I swiftly weigh up my options and ultimately decide that I'm up for it, agreeing with a nod, since it isn't too late and I wouldn't mind ending my strenuous day with a quick drink.
He makes his way over to the tray where I last see him grabbing two tumblers before I childishly begin to spin myself around on the stool. When the spinning comes to a halt and I am facing the direction of the kitchen, I rest my elbows and hands on the cold stone; sending goosebumps across my skin as my body recalls the feeling of the cool surface meeting with the exposed skin of the small of my back.
"So, you have any plans for the rest of the night?" Theo calls out, breaking me out of my spell.

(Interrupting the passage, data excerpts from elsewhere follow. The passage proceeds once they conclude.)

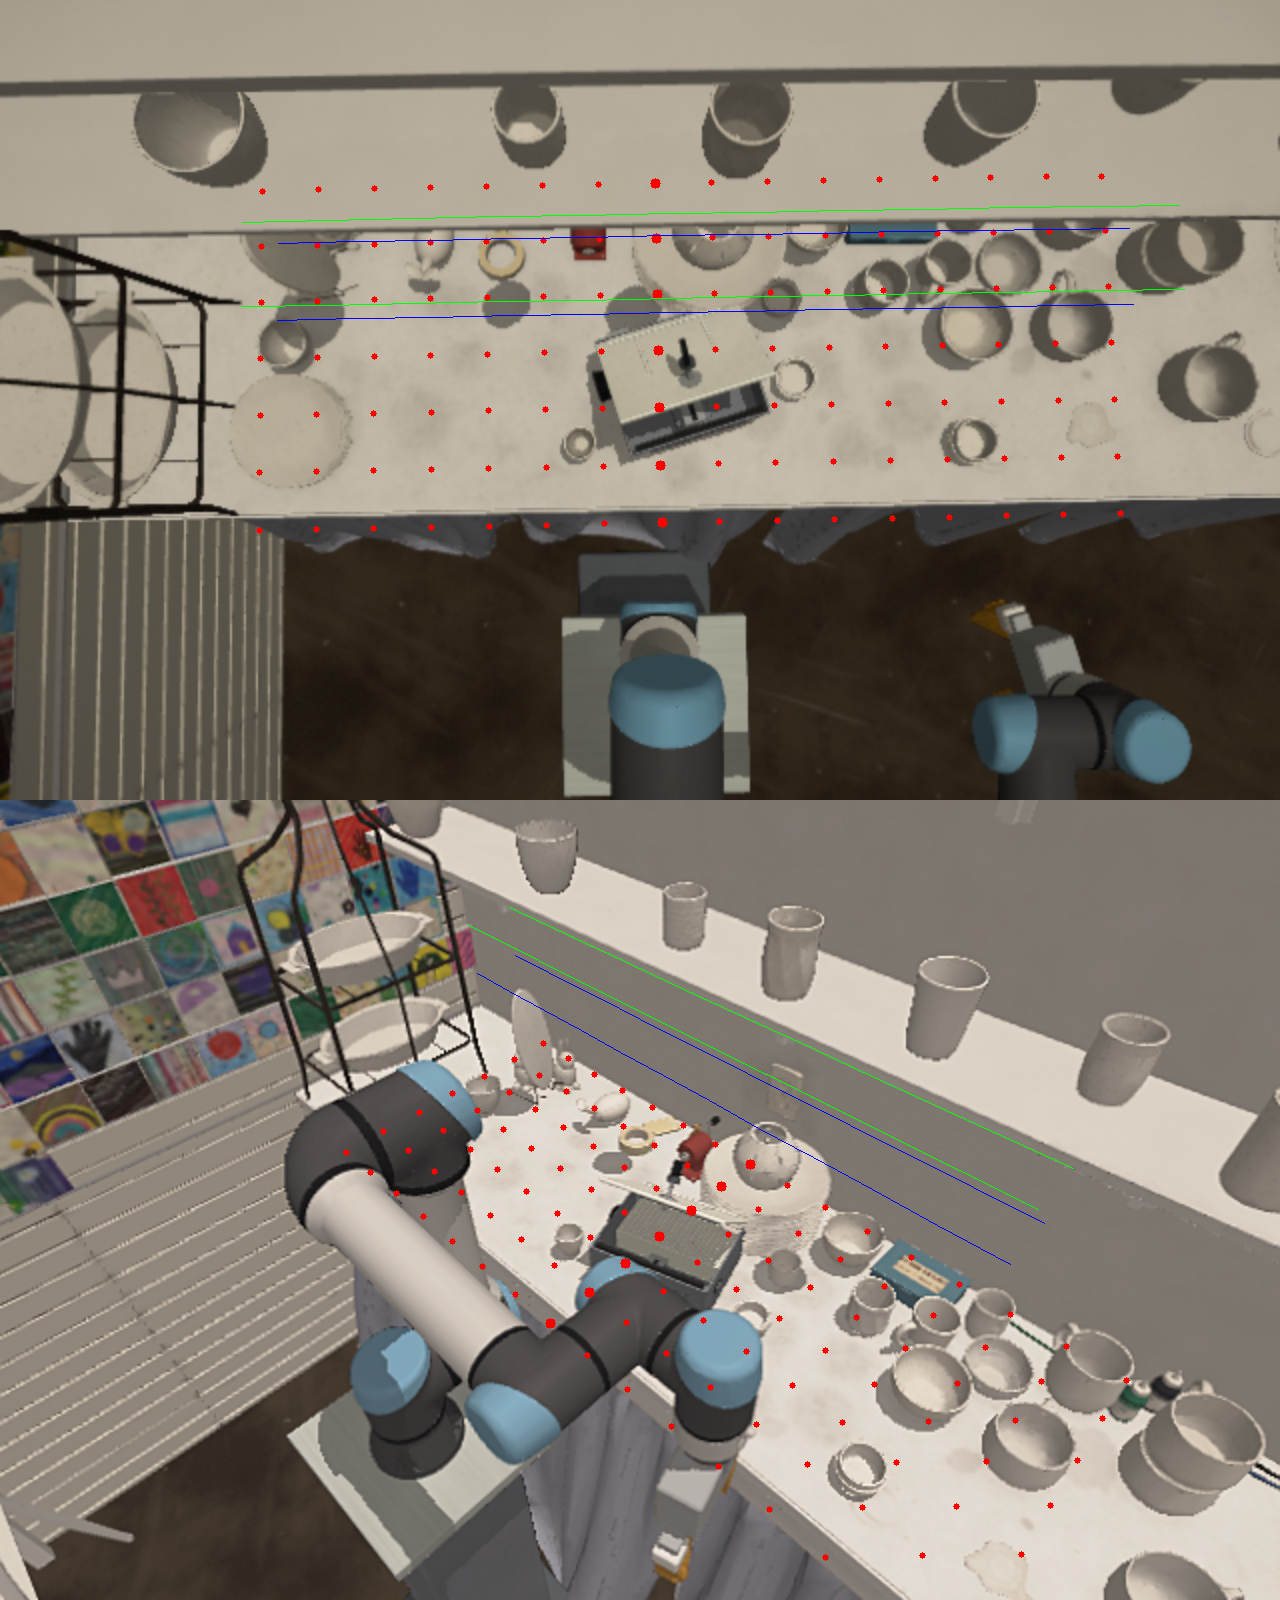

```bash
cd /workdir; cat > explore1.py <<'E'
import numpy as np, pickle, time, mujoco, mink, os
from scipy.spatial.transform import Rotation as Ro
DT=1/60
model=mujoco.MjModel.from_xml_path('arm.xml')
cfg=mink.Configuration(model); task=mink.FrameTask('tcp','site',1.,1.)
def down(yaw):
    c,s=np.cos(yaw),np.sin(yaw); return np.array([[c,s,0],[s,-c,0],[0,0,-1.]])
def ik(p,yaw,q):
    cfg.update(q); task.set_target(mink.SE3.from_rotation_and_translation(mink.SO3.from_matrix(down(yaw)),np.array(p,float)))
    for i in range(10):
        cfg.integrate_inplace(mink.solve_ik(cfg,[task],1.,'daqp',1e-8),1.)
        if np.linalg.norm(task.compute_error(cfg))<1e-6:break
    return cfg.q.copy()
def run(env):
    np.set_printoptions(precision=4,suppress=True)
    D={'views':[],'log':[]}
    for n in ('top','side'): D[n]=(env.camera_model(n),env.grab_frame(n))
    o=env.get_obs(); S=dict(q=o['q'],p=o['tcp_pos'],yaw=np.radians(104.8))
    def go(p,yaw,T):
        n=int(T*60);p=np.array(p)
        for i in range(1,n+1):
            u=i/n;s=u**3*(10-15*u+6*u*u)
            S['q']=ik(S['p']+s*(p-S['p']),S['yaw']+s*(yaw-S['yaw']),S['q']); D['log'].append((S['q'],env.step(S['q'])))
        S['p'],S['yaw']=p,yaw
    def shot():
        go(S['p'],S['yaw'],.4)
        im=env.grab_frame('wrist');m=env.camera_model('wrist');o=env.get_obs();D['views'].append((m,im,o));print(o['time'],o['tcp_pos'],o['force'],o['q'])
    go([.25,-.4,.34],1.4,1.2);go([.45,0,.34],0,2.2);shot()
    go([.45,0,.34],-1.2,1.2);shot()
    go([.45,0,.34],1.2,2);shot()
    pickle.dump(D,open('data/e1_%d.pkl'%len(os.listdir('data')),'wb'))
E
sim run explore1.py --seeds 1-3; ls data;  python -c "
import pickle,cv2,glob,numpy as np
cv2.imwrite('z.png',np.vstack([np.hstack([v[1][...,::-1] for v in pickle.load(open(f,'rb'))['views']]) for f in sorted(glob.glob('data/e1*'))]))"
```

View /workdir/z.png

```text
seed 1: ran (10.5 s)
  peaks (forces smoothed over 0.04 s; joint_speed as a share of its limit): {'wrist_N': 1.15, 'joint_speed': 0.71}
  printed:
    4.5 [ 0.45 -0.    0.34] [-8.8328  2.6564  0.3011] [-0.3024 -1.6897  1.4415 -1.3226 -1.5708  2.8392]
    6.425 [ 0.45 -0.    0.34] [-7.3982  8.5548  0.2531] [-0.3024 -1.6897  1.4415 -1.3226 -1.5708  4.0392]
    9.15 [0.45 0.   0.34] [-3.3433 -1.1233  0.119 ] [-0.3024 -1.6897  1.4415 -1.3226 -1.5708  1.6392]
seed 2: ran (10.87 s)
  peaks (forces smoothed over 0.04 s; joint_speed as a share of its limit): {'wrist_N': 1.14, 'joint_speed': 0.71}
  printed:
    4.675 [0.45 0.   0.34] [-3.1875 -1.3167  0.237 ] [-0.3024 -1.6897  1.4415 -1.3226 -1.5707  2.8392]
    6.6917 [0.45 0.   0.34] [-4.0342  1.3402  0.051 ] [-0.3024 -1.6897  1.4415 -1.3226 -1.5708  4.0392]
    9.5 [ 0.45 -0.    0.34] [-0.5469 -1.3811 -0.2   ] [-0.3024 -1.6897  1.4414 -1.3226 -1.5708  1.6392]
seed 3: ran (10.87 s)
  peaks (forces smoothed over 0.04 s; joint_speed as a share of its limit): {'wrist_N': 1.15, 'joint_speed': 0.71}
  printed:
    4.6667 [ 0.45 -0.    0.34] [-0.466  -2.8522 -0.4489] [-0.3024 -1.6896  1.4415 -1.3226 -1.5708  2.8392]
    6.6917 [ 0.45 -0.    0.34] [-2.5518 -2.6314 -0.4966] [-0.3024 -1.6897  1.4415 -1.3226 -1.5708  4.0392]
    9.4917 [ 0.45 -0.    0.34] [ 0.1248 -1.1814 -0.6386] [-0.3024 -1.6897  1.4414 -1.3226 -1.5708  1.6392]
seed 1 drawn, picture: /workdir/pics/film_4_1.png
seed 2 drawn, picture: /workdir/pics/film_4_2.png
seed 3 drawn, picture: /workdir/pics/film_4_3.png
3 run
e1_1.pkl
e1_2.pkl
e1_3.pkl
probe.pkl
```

"Besides going home and getting in bed? Nope." I answer, quickly attempting to calm down the heat I could feel swelling up in my cheeks. God, my body responds so quickly to even just the memories of last weekend.
"Jess isn't waiting for you at home?" he asks as I think I hear his footsteps coming closer.
"Jess is working. Why?" I cautiously ask.
"I guess I just thought you might want to stay a little longer then." he says, evidently right behind me now as the air which comes from each of the words he utters into my ear tickles my skin. He places two glasses on the bench before me before he lays his hands flat against the stone, looking my body in between his arms.
"Oh yeah?" I ask, tempted to turn around now to look at him and prove my assumptions right that he has a smug grin proudly displayed on his face right now. But I don't because I don't doubt that my blushing has yet to subside, if it hasn't increased by now.
"Yeah, have some good bonding time between friends." he teases, lightly grasping the hairs that cascade down over my shoulders and moving them aside so that they brush against my skin and send shivers down my spine. There is something about not knowing what he is going to do next as he continues to stand behind me that has me figuratively and literally sitting on the edge of my seat. With the skin of my neck now exposed, he next resorts to what appears to be his favourite move with his lips making their way across my skin delicately.